Differential Diagnosis #1: Pelvic Inflammatory Disease (PID)
Rationale
The patient’s description of pelvic pain during menstruation, dysuria, and dyspareunia are often symptoms of Pelvic Inflammatory Disease (PID).
PID is an infection caused by bacteria that travels from the vagina or cervix to your womb, fallopian tubes, or ovaries and causes an infection. PID is often caused by bacteria from chlamydia and gonorrhea. (“Pelvic Inflammatory Disease”, n.d.)
PID would be ruled out with a vaginal swab to test for any organisms that might have caused the infection (especially chlamydia or gonorrhea), a transvaginal ultrasound, or with laparoscopy.
Differential Diagnosis #2: Ovarian Cysts
Rationale
Again, the presentation of pelvic pain during menstruation, dysuria, dyspareunia and also dyschezia are common symptoms of ovarian cysts.
Ovarian cysts are fluid-filled sacs in the ovary. They are common and generally have no symptoms and resolve themselves with no intervention. When cysts grow large or multiply is when they can cause painful symptoms and/or further problems.
There are several different types of ovarian cysts including dermoid cysts, cystadenomas, endometriomas, and the most common form, functional cysts (which are further subdivided into follicle cysts and corpus luteum cysts).
To rule out an ovarian cyst, a pelvic exam can be performed to palpate for swollen masses on the ovaries. An ultrasound can also be performed to visually verify or nullify. (Higuera, 2015)
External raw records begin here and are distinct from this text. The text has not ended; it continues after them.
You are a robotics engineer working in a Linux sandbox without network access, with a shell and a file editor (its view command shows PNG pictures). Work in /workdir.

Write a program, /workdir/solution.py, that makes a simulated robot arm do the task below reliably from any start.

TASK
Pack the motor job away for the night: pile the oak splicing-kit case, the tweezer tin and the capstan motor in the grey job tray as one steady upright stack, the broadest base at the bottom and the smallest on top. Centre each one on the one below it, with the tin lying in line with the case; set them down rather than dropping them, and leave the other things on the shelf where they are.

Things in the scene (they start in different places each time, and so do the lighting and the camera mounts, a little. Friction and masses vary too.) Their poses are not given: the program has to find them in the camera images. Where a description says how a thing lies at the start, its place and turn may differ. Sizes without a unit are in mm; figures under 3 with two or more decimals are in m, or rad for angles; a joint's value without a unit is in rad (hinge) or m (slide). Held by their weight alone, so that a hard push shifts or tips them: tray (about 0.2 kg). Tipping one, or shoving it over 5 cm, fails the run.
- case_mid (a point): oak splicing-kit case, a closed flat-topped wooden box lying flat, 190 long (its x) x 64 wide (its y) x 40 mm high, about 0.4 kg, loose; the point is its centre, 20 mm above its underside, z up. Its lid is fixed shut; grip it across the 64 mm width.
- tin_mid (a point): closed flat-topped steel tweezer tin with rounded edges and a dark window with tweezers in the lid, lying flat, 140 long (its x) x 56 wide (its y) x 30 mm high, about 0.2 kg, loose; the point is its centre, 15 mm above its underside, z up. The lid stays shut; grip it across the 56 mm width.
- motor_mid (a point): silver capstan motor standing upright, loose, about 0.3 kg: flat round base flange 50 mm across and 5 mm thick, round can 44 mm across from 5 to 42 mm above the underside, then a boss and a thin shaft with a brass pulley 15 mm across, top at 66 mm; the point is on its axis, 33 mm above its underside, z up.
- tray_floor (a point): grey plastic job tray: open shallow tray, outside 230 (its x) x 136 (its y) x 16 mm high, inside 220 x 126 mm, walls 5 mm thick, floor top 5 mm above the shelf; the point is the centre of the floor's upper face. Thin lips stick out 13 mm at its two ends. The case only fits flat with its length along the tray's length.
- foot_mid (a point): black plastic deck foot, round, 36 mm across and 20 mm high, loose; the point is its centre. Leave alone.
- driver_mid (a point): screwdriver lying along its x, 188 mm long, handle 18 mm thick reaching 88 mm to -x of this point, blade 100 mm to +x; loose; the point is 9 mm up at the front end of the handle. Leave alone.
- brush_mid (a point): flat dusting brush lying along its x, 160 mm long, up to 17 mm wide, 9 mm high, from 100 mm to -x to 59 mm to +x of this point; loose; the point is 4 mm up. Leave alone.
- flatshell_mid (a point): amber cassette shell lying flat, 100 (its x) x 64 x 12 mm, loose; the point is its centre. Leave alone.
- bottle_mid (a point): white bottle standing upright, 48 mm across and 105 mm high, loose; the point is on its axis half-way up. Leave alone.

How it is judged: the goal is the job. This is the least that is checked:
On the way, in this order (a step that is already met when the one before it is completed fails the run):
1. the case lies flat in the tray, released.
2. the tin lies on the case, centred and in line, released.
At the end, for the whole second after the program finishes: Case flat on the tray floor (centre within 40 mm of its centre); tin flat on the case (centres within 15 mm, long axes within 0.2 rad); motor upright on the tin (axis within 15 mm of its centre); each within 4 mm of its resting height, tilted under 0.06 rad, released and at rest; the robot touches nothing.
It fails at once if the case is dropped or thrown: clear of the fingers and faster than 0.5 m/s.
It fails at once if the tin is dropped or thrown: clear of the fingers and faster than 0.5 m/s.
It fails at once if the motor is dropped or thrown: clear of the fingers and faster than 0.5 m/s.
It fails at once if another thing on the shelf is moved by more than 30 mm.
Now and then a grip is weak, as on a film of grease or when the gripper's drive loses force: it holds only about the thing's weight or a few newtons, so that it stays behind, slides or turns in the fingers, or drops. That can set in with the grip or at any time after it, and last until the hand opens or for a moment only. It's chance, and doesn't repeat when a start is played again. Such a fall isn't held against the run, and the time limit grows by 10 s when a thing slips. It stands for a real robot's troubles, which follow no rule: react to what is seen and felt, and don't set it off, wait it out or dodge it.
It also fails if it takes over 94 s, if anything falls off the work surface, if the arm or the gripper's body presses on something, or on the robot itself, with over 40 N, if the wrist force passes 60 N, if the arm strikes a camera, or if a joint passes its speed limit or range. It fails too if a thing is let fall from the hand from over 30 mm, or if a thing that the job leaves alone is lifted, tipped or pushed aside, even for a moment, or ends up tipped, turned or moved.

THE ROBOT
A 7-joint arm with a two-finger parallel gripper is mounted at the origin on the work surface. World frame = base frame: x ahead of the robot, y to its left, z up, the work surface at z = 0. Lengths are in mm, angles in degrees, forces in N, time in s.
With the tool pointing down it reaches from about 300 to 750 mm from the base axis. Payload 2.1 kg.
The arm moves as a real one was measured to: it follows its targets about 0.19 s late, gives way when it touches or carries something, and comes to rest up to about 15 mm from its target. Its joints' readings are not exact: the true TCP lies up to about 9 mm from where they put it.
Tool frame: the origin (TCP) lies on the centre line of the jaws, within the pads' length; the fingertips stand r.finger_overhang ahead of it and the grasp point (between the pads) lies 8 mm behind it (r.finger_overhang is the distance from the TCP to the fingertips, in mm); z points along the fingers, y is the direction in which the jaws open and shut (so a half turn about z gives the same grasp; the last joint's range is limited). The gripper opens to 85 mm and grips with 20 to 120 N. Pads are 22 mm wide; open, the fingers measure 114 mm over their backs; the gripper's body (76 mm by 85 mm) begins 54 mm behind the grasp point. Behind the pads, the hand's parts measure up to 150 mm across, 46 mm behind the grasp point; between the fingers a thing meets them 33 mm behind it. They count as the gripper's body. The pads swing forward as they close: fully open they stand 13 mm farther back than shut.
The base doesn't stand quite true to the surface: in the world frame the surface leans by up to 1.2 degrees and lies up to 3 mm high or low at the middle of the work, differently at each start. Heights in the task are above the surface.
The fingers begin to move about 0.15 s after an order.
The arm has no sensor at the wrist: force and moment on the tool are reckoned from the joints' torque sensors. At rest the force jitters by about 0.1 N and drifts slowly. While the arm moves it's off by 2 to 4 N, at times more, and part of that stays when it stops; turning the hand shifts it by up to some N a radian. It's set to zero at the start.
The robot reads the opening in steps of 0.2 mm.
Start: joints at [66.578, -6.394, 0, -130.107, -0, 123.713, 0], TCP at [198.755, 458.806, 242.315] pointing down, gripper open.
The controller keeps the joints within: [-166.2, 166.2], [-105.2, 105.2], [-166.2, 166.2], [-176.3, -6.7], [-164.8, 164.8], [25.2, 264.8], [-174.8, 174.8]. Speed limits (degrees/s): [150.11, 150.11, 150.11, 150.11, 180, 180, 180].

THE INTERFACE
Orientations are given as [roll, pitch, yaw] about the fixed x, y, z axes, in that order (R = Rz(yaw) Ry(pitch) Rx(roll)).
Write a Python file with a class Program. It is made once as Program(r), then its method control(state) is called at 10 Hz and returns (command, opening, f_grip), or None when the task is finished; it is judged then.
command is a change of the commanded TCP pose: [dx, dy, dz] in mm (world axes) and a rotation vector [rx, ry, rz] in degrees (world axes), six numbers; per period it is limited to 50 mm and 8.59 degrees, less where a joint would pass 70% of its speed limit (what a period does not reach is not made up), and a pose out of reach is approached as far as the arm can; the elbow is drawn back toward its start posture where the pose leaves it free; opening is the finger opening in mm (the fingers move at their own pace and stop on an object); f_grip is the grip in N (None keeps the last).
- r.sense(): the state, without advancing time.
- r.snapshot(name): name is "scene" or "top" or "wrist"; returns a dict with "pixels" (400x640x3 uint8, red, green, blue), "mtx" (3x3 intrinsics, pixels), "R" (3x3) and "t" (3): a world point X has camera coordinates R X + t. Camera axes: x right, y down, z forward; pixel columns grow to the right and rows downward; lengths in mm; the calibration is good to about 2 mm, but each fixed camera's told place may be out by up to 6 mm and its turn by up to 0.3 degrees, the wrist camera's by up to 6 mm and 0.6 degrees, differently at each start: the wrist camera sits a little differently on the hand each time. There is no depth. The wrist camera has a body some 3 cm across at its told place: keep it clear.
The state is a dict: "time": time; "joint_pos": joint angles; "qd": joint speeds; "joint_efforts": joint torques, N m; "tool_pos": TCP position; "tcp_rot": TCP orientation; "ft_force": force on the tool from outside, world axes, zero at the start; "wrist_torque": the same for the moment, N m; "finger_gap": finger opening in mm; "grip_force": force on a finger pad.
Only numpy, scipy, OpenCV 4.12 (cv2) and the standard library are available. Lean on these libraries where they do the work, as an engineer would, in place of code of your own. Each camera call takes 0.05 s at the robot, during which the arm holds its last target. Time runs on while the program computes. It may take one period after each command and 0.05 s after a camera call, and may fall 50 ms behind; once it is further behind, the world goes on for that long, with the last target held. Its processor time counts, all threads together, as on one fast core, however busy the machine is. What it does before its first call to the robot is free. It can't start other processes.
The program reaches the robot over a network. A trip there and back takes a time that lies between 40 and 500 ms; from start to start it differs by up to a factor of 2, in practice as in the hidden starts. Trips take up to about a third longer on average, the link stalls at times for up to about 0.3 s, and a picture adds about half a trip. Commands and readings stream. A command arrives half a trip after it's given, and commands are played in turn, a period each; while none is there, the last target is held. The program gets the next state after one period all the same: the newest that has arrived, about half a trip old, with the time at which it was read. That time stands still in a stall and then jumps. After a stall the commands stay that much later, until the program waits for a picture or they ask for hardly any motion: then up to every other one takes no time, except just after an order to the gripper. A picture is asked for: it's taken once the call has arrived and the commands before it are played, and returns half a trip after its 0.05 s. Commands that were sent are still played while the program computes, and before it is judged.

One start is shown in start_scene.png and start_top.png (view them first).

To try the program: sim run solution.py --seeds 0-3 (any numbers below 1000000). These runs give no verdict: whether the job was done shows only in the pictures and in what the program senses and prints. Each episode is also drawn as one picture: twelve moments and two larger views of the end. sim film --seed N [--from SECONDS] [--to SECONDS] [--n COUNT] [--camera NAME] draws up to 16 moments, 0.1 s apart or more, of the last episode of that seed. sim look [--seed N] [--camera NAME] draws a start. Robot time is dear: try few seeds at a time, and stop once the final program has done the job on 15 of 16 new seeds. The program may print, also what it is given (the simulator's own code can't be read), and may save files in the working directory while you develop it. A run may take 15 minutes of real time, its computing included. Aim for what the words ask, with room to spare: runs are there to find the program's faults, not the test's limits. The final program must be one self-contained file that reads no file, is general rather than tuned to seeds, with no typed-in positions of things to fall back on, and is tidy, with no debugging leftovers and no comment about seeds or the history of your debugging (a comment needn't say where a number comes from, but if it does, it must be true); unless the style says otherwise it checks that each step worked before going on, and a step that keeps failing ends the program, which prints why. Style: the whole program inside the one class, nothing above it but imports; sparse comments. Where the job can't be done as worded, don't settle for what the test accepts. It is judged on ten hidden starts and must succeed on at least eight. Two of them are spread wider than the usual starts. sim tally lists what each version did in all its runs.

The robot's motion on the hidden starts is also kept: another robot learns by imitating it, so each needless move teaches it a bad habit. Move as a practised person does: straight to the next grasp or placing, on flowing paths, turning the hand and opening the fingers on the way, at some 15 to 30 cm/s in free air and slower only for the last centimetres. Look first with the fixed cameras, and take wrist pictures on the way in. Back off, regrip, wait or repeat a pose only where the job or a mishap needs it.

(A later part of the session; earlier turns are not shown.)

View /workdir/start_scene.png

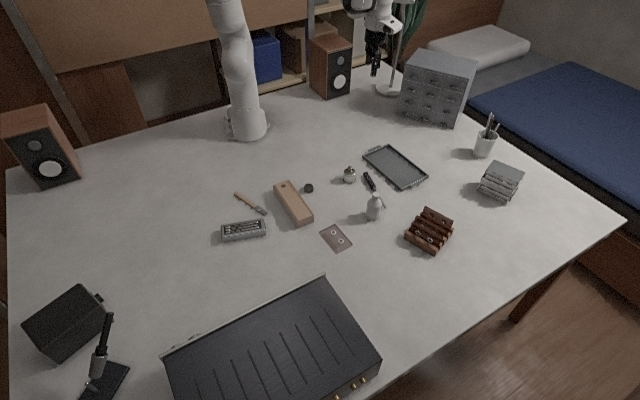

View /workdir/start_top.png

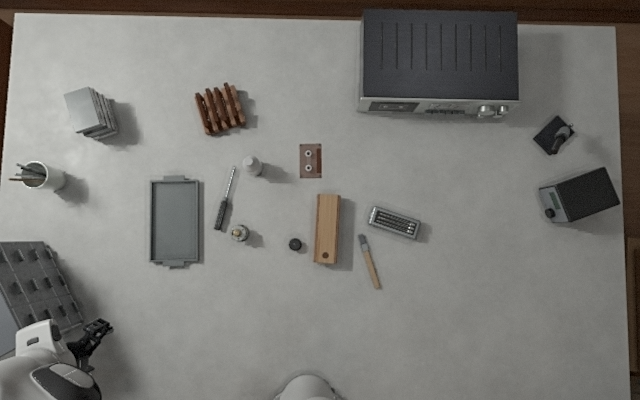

Differential Diagnosis #3: Endometriosis
Rationale
The patient’s presenting symptoms of dull and cramping pelvic pain longer than 6 months, dyschezia, dysuria, dyspareunia, and history of inability to conceive would provide rationale for endometriosis. It would be necessary to rule out the above two possibilities, as the clinical manifestations of endometriosis can often look like other disease processes (McCance & Huether, 2014). We would start with an exam and palpate for pain. A transvaginal ultrasound would be used to attempt to visualize an endometrial growth outside of the uterus but the gold standard for confirmation of endometriosis is laparoscopy (Hsu, Khachikyan and Stratton, 2010).